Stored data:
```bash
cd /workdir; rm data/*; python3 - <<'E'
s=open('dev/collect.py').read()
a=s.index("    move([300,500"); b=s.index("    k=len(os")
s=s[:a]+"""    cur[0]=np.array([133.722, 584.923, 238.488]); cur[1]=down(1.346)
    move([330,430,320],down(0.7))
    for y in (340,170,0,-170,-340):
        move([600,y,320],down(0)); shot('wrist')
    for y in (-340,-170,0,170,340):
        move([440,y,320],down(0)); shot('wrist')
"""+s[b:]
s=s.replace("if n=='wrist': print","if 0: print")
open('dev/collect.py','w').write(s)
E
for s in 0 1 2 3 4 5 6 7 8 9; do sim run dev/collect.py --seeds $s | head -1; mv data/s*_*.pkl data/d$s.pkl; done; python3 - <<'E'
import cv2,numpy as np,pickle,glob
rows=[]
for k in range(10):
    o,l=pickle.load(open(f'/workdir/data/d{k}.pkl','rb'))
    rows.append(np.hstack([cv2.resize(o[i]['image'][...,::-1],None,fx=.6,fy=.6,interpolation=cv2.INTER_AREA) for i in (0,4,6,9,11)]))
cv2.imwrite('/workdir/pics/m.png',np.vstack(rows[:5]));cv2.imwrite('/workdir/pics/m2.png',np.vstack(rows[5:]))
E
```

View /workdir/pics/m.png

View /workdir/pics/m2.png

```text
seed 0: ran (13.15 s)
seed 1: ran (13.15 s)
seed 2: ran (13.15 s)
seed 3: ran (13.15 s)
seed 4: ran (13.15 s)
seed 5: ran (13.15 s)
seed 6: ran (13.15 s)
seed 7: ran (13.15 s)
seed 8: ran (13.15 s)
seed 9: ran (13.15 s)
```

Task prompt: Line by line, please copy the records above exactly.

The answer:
```bash
cd /workdir; rm data/*; python3 - <<'E'
s=open('dev/collect.py').read()
a=s.index("    move([300,500"); b=s.index("    k=len(os")
s=s[:a]+"""    cur[0]=np.array([133.722, 584.923, 238.488]); cur[1]=down(1.346)
    move([330,430,320],down(0.7))
    for y in (340,170,0,-170,-340):
        move([600,y,320],down(0)); shot('wrist')
    for y in (-340,-170,0,170,340):
        move([440,y,320],down(0)); shot('wrist')
"""+s[b:]
s=s.replace("if n=='wrist': print","if 0: print")
open('dev/collect.py','w').write(s)
E
for s in 0 1 2 3 4 5 6 7 8 9; do sim run dev/collect.py --seeds $s | head -1; mv data/s*_*.pkl data/d$s.pkl; done; python3 - <<'E'
import cv2,numpy as np,pickle,glob
rows=[]
for k in range(10):
    o,l=pickle.load(open(f'/workdir/data/d{k}.pkl','rb'))
    rows.append(np.hstack([cv2.resize(o[i]['image'][...,::-1],None,fx=.6,fy=.6,interpolation=cv2.INTER_AREA) for i in (0,4,6,9,11)]))
cv2.imwrite('/workdir/pics/m.png',np.vstack(rows[:5]));cv2.imwrite('/workdir/pics/m2.png',np.vstack(rows[5:]))
E
```

View /workdir/pics/m.png

View /workdir/pics/m2.png

```text
seed 0: ran (13.15 s)
seed 1: ran (13.15 s)
seed 2: ran (13.15 s)
seed 3: ran (13.15 s)
seed 4: ran (13.15 s)
seed 5: ran (13.15 s)
seed 6: ran (13.15 s)
seed 7: ran (13.15 s)
seed 8: ran (13.15 s)
seed 9: ran (13.15 s)
```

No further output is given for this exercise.